Where are the Rating Agencies in the Financial Regulatory Overhaul?
posted by Frank Pasquale
Jonathan Stempel of Reuters notes that “rating agencies [were] largely spared” in the financial industry regulatory overhaul proposed by the Obama administration. Jonathan Macey of Yale critiques the oversight:
“The overall impact of existing and proposed regulatory changes on rating agencies is extraordinarily easy to summarize: They reward abject failure,” said Jonathan Macey, deputy dean of Yale Law School.
“Any credit rating agency that relies on an NRSRO rating [nationally recognized statistical rating organization pursuant to the Securities and Exchange Act of 1934], which is effectively a government subsidy, should be subject to lawsuits by investors,” he went on. “It should also be made clear to professional investors that it is not a defense or a sufficient discharge of their fiduciary duties to rely on credit ratings when assembling portfolios.”
Given my recent series of posts on the “public/private” divide, I was heartened to see Macey characterize the government licensure of rating agencies as a “subsidy.” As I noted in my 2007 post “From First Amendment Absolutism to Financial Meltdown?,” the agencies have used a “free expression” shield to protect against legal consequences for their incompetence, malfeasance, and conflicts of interests. Following the reasoning of FAIR v.
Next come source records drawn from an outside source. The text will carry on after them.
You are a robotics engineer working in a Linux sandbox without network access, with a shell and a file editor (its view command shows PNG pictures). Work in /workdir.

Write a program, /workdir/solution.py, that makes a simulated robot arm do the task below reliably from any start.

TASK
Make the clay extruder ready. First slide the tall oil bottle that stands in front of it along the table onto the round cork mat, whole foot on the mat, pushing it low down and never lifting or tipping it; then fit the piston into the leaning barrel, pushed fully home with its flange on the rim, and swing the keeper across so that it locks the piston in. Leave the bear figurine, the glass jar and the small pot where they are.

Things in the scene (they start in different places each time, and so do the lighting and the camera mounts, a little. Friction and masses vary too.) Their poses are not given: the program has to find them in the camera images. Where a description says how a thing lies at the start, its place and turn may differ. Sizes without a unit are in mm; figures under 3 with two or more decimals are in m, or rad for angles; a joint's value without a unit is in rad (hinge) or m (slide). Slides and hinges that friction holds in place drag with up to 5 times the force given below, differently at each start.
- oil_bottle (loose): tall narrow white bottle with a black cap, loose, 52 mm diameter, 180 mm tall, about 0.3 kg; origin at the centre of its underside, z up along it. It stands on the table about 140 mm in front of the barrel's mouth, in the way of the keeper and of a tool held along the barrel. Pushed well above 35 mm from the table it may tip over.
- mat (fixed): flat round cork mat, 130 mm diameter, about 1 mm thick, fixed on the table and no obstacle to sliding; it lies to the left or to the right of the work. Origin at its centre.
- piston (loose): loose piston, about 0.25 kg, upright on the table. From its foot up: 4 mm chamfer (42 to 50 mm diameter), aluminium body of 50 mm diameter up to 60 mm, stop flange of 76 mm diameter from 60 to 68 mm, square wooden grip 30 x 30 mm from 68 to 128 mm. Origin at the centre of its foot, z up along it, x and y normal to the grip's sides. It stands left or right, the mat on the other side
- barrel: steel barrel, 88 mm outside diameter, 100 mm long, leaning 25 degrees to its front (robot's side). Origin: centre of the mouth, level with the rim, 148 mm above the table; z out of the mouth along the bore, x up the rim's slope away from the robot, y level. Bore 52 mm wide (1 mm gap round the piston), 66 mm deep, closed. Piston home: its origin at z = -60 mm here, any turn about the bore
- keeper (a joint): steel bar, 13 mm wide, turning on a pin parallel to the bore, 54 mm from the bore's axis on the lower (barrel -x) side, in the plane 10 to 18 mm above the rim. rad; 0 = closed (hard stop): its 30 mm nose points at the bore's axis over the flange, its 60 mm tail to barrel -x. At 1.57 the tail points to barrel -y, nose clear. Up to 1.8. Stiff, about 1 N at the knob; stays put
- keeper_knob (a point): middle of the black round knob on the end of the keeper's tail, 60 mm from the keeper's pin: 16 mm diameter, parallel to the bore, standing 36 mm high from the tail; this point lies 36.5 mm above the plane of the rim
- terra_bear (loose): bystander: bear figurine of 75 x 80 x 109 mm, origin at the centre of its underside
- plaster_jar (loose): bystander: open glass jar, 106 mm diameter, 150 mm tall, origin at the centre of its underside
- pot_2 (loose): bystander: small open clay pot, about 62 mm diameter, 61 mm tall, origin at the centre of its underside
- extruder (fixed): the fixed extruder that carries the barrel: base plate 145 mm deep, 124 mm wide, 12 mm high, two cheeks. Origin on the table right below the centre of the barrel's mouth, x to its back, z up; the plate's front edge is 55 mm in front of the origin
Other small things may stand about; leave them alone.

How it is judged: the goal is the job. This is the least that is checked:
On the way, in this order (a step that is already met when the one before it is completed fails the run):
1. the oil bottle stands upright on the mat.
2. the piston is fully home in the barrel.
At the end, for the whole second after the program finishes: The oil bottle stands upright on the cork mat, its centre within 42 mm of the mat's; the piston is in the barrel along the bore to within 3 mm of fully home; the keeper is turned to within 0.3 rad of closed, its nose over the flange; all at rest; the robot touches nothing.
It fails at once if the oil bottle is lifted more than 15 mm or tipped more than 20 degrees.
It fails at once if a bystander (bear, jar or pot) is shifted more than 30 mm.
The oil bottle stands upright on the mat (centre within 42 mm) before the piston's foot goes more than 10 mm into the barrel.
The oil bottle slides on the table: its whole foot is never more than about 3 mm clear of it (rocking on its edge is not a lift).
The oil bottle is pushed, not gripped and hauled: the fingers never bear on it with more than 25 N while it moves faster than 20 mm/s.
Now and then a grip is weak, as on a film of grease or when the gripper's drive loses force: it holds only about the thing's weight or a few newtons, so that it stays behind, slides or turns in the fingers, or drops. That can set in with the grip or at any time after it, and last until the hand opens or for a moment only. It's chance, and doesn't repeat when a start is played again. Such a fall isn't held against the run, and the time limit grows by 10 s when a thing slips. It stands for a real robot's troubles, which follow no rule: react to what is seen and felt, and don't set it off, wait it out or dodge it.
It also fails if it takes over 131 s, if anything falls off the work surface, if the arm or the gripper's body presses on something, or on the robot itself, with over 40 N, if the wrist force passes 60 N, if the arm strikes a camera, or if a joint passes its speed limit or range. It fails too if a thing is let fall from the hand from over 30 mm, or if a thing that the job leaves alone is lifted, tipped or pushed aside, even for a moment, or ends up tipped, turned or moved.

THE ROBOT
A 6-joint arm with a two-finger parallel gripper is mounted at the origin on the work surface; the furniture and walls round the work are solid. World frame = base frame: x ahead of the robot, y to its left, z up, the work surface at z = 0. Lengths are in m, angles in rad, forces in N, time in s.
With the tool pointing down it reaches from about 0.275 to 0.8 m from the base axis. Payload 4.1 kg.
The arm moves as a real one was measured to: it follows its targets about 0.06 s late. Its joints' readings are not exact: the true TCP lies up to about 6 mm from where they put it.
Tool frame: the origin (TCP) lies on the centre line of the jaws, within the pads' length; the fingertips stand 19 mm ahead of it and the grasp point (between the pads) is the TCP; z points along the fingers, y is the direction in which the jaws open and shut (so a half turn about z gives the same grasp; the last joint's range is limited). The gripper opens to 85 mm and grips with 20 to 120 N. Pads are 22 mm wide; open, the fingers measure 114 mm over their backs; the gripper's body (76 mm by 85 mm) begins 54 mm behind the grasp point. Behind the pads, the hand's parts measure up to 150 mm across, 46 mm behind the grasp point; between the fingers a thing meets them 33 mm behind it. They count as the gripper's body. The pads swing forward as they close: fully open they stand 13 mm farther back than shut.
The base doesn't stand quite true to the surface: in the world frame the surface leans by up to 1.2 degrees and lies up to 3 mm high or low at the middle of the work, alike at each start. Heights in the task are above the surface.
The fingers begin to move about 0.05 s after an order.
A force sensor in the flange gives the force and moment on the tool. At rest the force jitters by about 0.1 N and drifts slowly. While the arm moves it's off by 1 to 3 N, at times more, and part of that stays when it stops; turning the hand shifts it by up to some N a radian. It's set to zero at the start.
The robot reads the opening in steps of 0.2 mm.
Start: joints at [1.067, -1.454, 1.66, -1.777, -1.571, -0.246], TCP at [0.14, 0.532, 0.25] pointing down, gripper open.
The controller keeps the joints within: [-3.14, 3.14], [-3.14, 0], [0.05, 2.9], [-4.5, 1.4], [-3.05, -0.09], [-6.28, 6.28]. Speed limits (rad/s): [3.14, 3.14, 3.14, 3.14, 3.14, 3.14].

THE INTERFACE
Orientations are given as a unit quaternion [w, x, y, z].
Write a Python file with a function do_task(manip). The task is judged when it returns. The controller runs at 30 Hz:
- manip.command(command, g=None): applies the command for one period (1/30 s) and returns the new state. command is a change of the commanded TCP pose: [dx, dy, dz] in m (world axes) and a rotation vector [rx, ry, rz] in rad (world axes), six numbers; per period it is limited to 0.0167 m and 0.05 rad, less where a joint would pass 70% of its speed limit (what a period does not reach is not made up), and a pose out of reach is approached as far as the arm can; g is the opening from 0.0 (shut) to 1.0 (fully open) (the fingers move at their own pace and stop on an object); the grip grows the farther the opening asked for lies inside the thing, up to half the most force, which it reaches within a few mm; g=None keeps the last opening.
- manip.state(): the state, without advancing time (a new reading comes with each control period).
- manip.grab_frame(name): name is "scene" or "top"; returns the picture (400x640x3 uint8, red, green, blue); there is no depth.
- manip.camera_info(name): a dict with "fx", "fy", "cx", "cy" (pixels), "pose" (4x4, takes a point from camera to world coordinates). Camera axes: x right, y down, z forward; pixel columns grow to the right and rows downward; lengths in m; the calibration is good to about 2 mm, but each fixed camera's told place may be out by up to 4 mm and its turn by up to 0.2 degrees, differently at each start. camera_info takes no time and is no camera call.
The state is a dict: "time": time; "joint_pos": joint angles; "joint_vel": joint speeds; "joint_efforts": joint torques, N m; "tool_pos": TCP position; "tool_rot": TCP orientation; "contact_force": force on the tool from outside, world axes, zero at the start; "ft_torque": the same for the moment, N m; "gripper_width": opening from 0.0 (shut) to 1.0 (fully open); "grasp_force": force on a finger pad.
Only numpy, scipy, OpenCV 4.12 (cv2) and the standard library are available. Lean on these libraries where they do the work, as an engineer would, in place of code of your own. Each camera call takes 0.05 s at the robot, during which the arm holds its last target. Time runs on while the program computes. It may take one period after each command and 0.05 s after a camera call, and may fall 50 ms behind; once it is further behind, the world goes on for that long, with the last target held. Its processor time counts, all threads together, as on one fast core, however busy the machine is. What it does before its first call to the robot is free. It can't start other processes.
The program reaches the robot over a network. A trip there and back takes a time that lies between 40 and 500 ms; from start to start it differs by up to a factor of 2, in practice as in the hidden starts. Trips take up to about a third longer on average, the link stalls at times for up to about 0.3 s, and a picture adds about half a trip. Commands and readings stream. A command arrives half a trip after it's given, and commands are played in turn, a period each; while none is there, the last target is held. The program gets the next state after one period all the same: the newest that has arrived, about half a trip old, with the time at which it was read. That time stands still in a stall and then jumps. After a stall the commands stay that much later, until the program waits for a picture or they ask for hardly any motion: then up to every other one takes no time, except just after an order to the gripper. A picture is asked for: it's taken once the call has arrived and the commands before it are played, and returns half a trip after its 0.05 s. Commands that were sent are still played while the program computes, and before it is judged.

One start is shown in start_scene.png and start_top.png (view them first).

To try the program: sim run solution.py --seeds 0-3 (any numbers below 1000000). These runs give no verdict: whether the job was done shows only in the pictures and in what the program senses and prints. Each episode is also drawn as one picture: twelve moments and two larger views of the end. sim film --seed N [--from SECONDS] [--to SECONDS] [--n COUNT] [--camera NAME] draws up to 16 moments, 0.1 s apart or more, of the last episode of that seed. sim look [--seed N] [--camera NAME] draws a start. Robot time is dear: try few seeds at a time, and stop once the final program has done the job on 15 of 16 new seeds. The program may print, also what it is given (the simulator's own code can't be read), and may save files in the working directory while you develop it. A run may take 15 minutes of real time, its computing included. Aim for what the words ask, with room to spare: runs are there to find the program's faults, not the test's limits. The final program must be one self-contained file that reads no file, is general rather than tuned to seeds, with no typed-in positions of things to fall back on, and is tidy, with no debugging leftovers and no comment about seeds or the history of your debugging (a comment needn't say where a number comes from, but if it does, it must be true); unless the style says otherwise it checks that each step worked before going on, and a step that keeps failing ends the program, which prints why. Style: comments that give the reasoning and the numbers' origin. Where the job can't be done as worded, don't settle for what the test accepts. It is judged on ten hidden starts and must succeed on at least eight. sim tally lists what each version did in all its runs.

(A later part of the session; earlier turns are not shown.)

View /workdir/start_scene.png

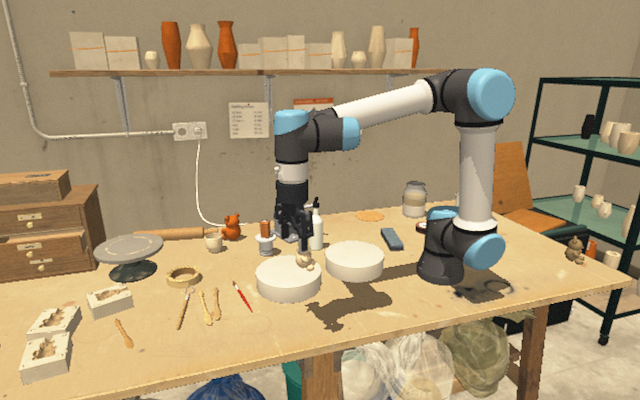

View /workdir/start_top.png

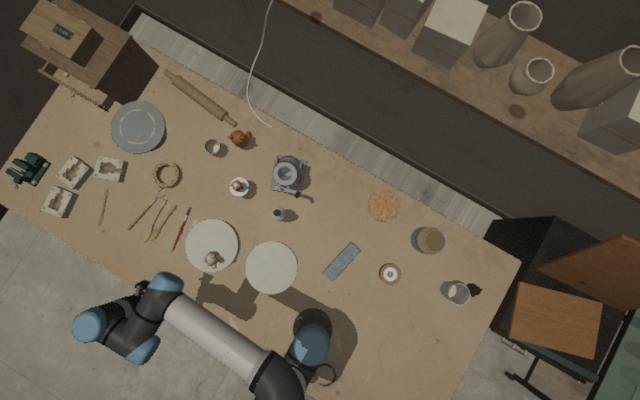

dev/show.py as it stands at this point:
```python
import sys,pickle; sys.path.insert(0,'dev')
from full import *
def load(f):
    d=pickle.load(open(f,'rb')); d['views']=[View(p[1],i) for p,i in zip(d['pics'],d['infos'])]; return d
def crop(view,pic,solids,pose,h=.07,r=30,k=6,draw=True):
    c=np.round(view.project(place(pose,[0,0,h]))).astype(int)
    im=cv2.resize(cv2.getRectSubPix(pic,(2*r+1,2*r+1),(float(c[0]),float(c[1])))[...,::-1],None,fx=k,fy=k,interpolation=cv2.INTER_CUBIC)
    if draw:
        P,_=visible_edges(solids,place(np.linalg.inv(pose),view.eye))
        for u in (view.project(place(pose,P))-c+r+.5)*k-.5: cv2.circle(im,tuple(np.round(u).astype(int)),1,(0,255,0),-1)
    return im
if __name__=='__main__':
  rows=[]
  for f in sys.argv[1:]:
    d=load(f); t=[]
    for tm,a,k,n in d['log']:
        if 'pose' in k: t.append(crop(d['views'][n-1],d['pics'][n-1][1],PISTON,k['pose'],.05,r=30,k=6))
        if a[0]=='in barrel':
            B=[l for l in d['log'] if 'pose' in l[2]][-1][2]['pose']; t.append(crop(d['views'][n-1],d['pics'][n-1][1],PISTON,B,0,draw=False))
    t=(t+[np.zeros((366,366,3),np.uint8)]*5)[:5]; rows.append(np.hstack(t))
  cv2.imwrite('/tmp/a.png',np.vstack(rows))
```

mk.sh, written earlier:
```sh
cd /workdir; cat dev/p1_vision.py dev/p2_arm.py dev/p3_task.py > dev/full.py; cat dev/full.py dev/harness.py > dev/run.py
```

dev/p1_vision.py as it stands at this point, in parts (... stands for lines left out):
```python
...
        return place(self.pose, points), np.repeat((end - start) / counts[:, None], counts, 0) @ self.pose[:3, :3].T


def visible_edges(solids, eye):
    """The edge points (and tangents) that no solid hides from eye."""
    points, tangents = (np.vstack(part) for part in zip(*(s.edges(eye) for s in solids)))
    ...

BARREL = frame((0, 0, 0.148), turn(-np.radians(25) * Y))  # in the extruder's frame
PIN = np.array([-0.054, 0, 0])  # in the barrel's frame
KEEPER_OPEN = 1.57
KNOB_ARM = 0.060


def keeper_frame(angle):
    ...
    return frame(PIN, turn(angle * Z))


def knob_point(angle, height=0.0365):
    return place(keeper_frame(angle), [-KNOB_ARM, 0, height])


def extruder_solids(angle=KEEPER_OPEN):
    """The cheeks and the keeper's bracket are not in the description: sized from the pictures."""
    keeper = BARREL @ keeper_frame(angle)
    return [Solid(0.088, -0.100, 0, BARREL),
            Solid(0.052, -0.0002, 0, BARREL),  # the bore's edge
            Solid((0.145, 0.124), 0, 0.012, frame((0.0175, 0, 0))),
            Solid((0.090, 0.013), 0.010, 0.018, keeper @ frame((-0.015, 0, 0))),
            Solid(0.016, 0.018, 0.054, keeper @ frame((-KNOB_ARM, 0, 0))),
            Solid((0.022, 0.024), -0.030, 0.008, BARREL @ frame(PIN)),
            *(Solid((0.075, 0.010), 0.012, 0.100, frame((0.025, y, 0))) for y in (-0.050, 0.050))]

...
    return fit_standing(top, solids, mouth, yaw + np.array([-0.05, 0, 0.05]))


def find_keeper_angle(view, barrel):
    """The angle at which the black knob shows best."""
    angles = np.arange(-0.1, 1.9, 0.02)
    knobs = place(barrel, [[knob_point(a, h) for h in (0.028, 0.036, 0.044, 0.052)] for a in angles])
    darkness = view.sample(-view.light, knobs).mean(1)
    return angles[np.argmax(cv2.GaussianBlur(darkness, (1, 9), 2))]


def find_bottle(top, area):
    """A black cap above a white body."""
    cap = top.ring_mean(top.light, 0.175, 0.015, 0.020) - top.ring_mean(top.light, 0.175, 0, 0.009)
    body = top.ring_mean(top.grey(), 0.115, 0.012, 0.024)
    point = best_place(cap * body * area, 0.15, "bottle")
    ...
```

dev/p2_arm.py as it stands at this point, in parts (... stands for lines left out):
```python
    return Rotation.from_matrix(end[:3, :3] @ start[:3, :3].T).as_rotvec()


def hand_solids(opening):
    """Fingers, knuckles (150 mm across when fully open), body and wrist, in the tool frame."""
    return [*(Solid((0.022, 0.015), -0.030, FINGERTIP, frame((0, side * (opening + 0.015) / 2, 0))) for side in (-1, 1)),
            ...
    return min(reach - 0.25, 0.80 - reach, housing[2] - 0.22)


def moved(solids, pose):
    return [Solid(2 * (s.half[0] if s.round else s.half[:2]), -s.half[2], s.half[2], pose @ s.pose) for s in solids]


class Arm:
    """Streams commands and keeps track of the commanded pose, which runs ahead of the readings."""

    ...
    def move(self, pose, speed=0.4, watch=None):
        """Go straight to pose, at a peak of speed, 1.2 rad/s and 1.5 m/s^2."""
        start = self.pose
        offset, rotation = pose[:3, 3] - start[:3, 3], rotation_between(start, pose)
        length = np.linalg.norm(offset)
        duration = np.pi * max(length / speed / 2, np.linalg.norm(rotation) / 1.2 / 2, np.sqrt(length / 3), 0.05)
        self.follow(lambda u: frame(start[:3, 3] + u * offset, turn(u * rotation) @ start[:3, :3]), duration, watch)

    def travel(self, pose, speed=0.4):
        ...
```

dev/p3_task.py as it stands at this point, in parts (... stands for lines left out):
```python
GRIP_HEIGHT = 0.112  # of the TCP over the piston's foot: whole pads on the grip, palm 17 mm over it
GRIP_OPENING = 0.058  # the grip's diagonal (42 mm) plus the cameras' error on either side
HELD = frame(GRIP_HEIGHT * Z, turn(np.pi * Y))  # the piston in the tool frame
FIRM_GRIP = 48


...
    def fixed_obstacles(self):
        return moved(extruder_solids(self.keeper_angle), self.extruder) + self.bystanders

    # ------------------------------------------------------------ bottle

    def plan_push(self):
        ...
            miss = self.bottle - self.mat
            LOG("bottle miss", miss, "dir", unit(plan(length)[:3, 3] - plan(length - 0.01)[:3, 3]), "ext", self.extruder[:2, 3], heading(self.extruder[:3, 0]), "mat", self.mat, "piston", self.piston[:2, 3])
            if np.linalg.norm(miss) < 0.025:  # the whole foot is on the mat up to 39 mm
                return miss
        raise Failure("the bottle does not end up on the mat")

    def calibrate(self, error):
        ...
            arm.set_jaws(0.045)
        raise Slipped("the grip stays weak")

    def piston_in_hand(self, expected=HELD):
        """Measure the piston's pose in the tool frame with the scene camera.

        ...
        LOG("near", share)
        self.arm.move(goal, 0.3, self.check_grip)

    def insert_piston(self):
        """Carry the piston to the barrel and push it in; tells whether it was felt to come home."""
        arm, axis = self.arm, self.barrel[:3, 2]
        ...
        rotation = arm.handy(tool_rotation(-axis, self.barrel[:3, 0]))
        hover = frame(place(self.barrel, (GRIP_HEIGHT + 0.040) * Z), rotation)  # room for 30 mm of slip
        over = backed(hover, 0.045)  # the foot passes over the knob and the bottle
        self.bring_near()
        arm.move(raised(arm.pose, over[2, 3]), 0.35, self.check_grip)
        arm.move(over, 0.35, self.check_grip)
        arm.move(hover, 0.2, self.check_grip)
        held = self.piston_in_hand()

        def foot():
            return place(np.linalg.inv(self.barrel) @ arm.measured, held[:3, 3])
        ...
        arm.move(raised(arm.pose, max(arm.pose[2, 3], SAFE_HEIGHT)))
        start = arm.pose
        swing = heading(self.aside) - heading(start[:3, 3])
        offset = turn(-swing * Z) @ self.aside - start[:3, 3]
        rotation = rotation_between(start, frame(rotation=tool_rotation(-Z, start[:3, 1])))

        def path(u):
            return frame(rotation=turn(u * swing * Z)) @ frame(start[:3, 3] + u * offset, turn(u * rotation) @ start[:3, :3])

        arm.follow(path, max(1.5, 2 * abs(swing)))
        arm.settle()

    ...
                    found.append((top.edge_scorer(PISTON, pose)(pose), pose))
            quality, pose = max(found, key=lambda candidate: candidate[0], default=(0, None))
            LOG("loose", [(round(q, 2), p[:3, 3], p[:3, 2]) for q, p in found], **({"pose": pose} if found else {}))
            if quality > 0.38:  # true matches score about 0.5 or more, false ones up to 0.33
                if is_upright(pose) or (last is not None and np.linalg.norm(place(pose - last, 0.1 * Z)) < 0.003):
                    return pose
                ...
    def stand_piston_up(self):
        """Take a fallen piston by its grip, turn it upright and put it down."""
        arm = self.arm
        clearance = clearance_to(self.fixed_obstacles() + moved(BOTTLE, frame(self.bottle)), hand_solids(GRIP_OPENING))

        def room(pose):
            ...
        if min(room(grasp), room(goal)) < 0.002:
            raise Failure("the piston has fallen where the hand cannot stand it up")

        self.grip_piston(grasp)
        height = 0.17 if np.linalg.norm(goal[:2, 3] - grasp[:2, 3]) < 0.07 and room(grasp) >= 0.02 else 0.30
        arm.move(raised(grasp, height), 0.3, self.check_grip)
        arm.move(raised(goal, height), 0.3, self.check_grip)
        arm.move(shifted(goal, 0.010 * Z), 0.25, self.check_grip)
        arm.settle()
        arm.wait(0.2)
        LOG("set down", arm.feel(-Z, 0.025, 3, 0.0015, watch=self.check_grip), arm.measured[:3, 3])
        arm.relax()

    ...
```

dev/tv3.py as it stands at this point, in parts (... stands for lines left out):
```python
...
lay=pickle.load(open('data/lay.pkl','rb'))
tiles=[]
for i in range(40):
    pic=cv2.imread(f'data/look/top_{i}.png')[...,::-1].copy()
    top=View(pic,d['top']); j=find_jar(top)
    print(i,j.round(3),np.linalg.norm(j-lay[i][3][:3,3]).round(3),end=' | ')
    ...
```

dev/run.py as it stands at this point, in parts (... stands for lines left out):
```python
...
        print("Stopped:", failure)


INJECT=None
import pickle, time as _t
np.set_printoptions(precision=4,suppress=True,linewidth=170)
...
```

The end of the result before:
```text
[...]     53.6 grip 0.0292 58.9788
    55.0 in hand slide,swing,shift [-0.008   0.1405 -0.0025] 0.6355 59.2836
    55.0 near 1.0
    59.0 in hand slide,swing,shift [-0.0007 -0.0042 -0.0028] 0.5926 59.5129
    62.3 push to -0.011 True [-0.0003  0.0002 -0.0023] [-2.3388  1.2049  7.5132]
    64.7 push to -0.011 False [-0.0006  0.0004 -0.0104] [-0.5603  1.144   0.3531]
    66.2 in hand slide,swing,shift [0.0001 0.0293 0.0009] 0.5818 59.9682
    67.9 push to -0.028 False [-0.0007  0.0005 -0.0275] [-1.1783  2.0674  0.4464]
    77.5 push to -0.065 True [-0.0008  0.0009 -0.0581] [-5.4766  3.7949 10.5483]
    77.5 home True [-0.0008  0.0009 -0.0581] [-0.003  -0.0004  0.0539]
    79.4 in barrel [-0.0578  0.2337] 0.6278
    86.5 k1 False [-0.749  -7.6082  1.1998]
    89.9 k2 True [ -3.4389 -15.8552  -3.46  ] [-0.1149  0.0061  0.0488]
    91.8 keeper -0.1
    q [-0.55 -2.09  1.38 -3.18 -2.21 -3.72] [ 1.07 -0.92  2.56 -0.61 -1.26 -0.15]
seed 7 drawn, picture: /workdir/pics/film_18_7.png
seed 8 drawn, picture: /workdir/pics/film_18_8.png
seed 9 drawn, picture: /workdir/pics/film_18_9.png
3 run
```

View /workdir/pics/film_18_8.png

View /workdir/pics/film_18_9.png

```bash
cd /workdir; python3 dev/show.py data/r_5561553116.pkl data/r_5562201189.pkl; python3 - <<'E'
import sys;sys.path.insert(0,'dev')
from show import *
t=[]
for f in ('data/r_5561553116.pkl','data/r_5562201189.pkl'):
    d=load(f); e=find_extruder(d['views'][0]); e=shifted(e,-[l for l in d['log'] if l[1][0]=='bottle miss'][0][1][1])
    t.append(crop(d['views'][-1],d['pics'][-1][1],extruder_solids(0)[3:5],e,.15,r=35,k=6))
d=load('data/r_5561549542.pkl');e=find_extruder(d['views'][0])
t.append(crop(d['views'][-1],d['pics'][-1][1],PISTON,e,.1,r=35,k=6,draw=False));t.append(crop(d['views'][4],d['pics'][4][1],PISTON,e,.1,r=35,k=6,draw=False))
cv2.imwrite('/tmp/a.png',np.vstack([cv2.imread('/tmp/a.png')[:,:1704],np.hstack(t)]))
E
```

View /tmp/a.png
Rumsfeld, Congress may be able to condition the “subsidy” of requiring investor reliance on ratings agencies’ work on ratings agencies’ willingness to give up First Amendment immunity from lawsuits.
Admittedly, Congress has gone in precisely the opposite direction in the recent past. In 2006, the Rating Agency Reform Act specifically prohibited the SEC from regulating the “substance of the credit rating or the procedures and methodologies.” We can only hope that current Congress is more serious about either really regulating this field, or getting out of the “implicit subsidy” business altogether.